Admit Something

The below is a link to a Hafiz poem of mine that has become rather famous: “With That Moon Language.” It first appeared in my Penguin anthology, Love Poems from God: Twelve Sacred Voices From The East And West. 

http://www.theprovinceofjoy.com/?p=427

That book, published in 2002, is now considered something of a classic, and is part of the spiritual literary landscape around the world. Each of the twelve “From the East And West” have twenty-five poems in the book and up to three pages of biography about their remarkable lives. The book includes work by Rumi; Hafiz; Rabia; Mira; Kabir; St. Francis of Assisi; Meister Eckhart; St. Thomas of Aquinas; St. Catherine of Siena; St. Teresa of Avila; St. John of the Cross; and Tukaram.

I came across the aforementioned website in searching for this Hafiz poem. I first discovered this website back in April of this year. Hundreds of my published poems from my seven books with Penguin get posted like this— and even little films made of the poems. I like the annotation, as it were, that was added to the poem on this link.  

The first two words in the poem are: “Admit something.” So that is where this blog title comes from.

And in thinking more about this— I think all of the twelve greats from the East and West in this book could have written this poem— though they probably would not have used the word: “cops” in it; that is my playful rendering. And this poem is interesting to me, in that it has a Lao Tzu quality and utility to it. 

That is: Lao Tzu struck me, as, in a part, a genius social reformer. He offered ideas about ways to live and interact with others that would then enrich the doer, and enrich one's family and society. Lao Tzu struck me as knowing that all is really physics at play; our psychological, emotional, physical, and spiritual states are almost always the result of mixing certain ingredients, ie. experiences, together. And then there is an inherent natural response; the moving cart wheel sows seeds. Aka: whatever you do or think ... there is a reaction that affects. 

I think all of the twelve in this book are brothers and sisters to Lao Tzu and Buddha. All twelve were the personification of a golden moving cart wheel ... that hundreds of years latter is still sowing seeds the bounty from which can nourish us. The great ones, the true saints, only want to help us— and can find very creative ways to do that— like in an exceptional, unique poem. A great poem is an alchemy stone that can help turn the eye gold with loving, and so encourage us with that “sweet moon language” we crave from others. 

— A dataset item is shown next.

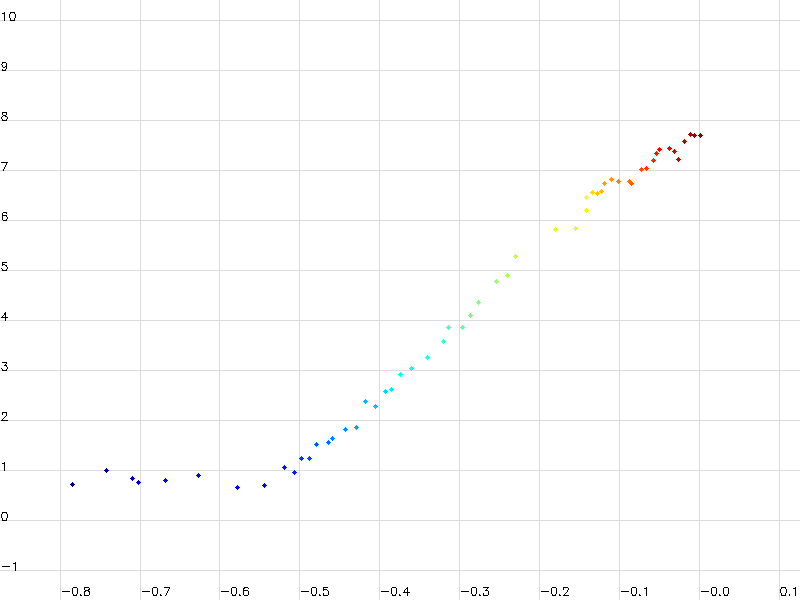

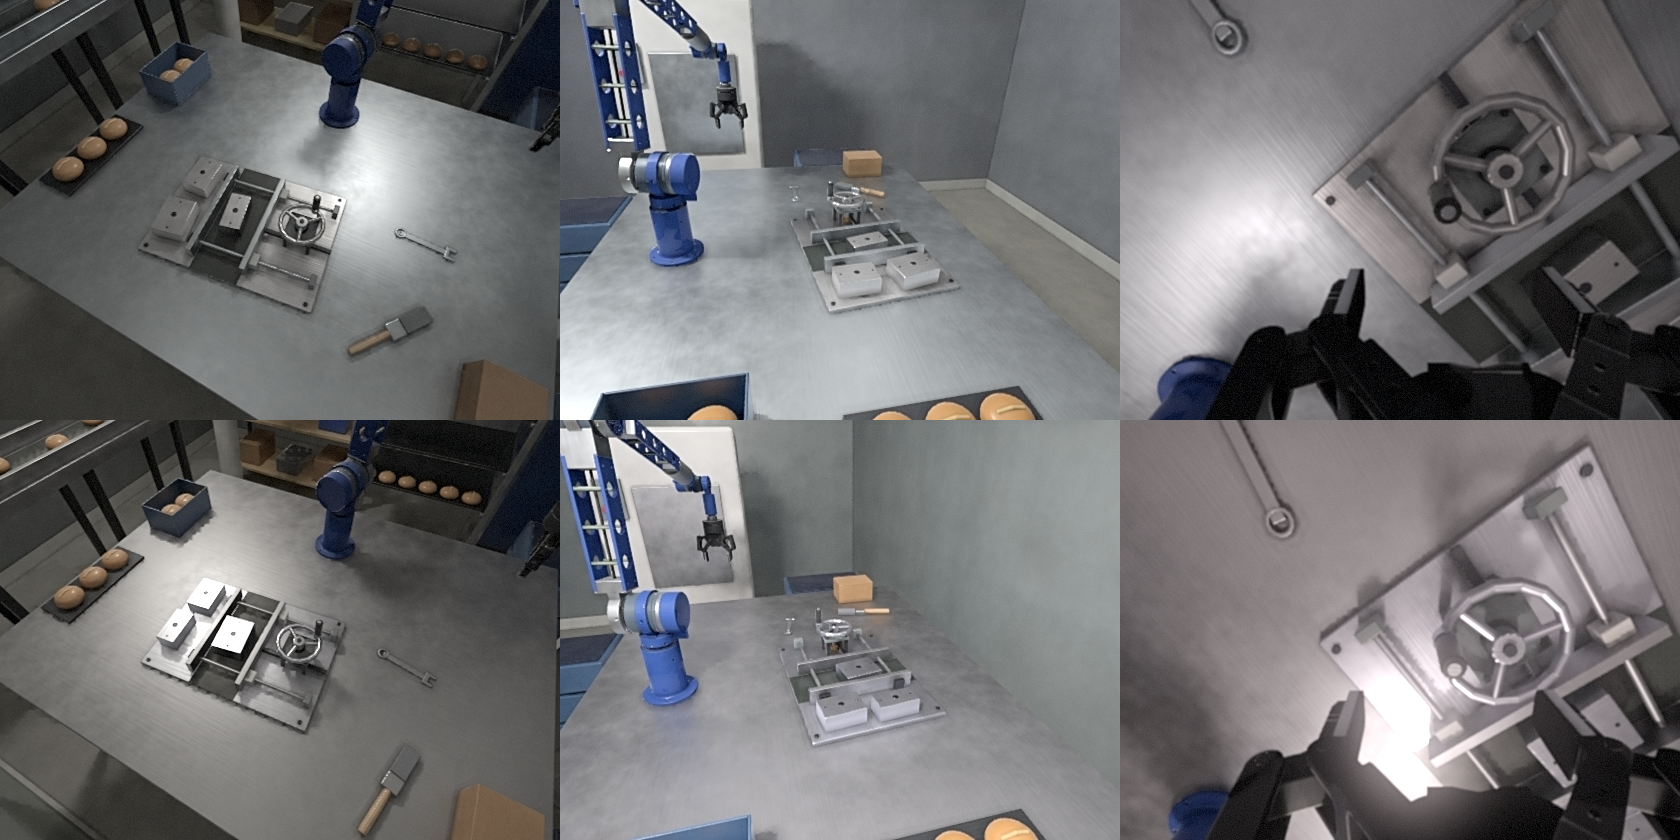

But there is a secret in reading good poetry, and allowing it to benefit you more. Which is: to read it slowly and out loud. Both Rumi and Hafiz endorse that understanding. 

Rumi says: “Being in a hurry drops the key on the ground to a door I want you to enter. If you read my words slowly and out loud that will help to pick the lock.” 

Pick the lock meaning: free you, help your heart, and feet to dance more!

Hafiz seems to go even further when he says: “No one can read my words out loud in a tender loving voice, and not narrow the difference, not narrow the gap, between you and God.”

Not narrow the difference, narrow the gap… between you and the Sun.

I guess that is what the evolutionary process and all life is really about. And our every movement and sound, an attempt to know beauty and freedom more intimately— and as our own self. To enter more the province of Joy— the blessed ecstatic wonder— which is our true house, our truest way of being.

There is a rendering of a Meister Eckhart poem at this same website: “The Wind Will Show You Its Kindness,” found on page 93 in Love Poems From God. 

And there is more Hafiz verse one can then click on at that link, called: “Beautiful Creature.” And hey! Hey, that is you! 

In closing I wanted to say: it seems my books are becoming historic, and that I should do all I can to protect and preserve them, and to properly credit them. Well, for the book titled: Love Poems from God, that credit would be: 

I want to thank my very, very dear teacher Eruch Byramshaw Jessawala, with whom I spent hundreds of intimate (platonic) hours in India over a 12 year stretch. I walked with him alone in the early mornings, and then again at night. And Eruch, one day out of the total blue (as he so seemed able to do), asked me about this book before I ever said anything to him about it (but I did have the book in mind).

We discussed the book— he wanted to know whom I intended to use for these “Twelve Sacred Voices.” Then in a profound way, he gave me the title: Love Poems from God. It really seemed like he sealed the book into heaven when he did that, or sealed heaven into the book. And I think Eruch knew God as few have. He was truly a chosen one, though most always appeared astoundingly simple and grounded.